Хердис переживает «трудный» отроческий возраст. В ней сильно стремление к независимости. Она пытается отстоять свое право принимать самостоятельные решения, делать свой нравственный выбор. В изображении молодой девушки с ее непосредственностью и эмоциональностью, живым и пытливым умом и критическим взглядом на окружающее можно видеть преемственность Турборг Недреос по отношению к выдающимся норвежским писательницам прошлого — Камилле Коллет, Амалии Скрам и Сигрид Ундсет, в творчестве которых судьба женщины, поступающей в соответствии со своими устремлениями, вопреки традиционной морали, занимает главное место.

С другой стороны, мотив «бунта» Хердис («Мы отказываемся от всего, что давит и стягивает») перекликается с темой «бунта» подростка из буржуазной среды, характерной для всей западной литературы XX века, в особенности второй его половины. Этот мотив приобретает своеобразное звучание в связи с тем, что действие повести происходит в начале века, в норвежской провинции.
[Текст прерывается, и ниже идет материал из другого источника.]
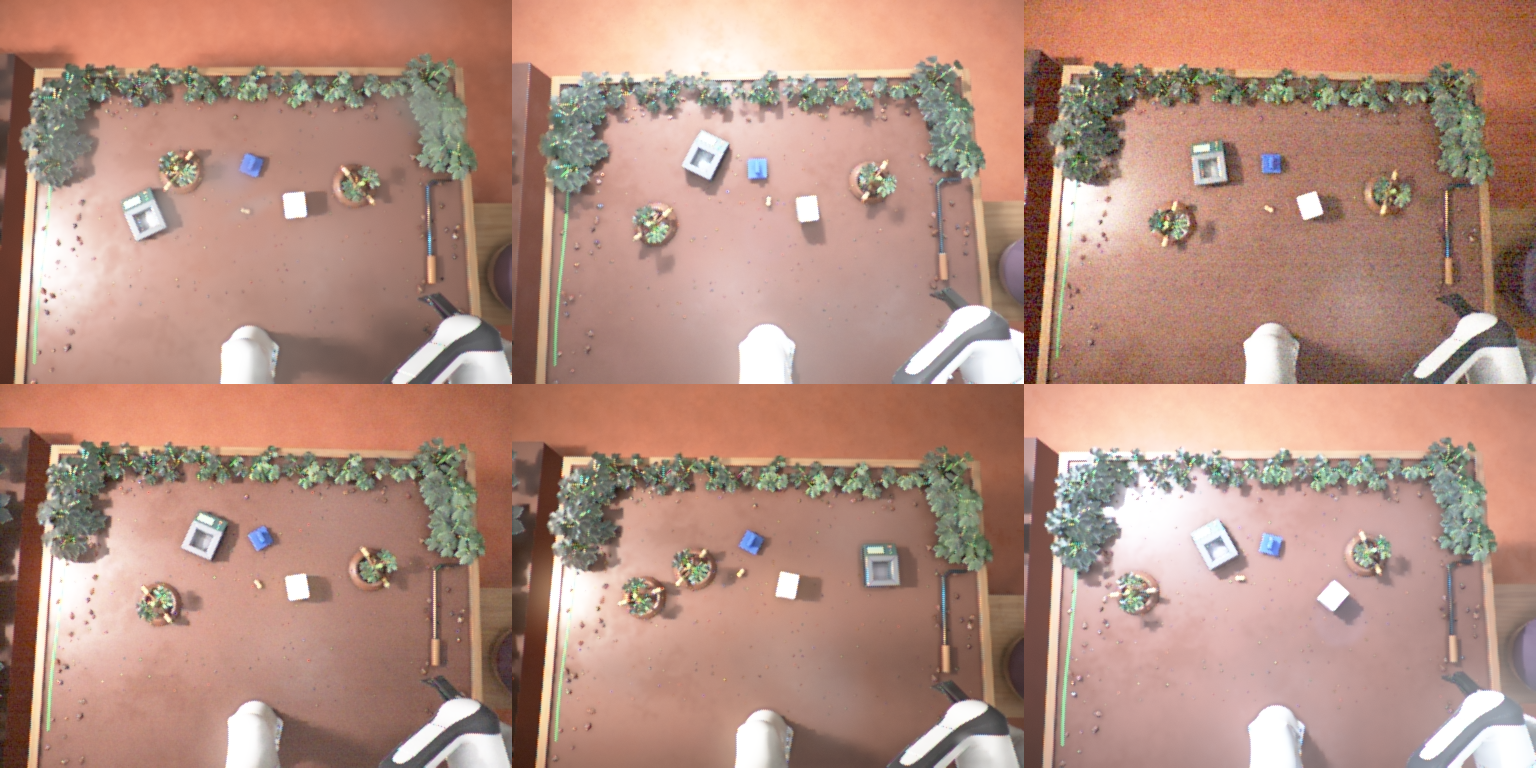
Характеризуя писательское мастерство Турборг Недреос в своем исследовании о норвежской прозе 40—70-х годов, критик Вилли Далл пишет: «Она — трезвый реалист как в выборе темы, так и в подаче материала, но именно потому, что она реалист, она понимает: мечта и фантазия являются элементами действительности». Эта особенность творческого метода писательницы проявилась и в ее последней книге.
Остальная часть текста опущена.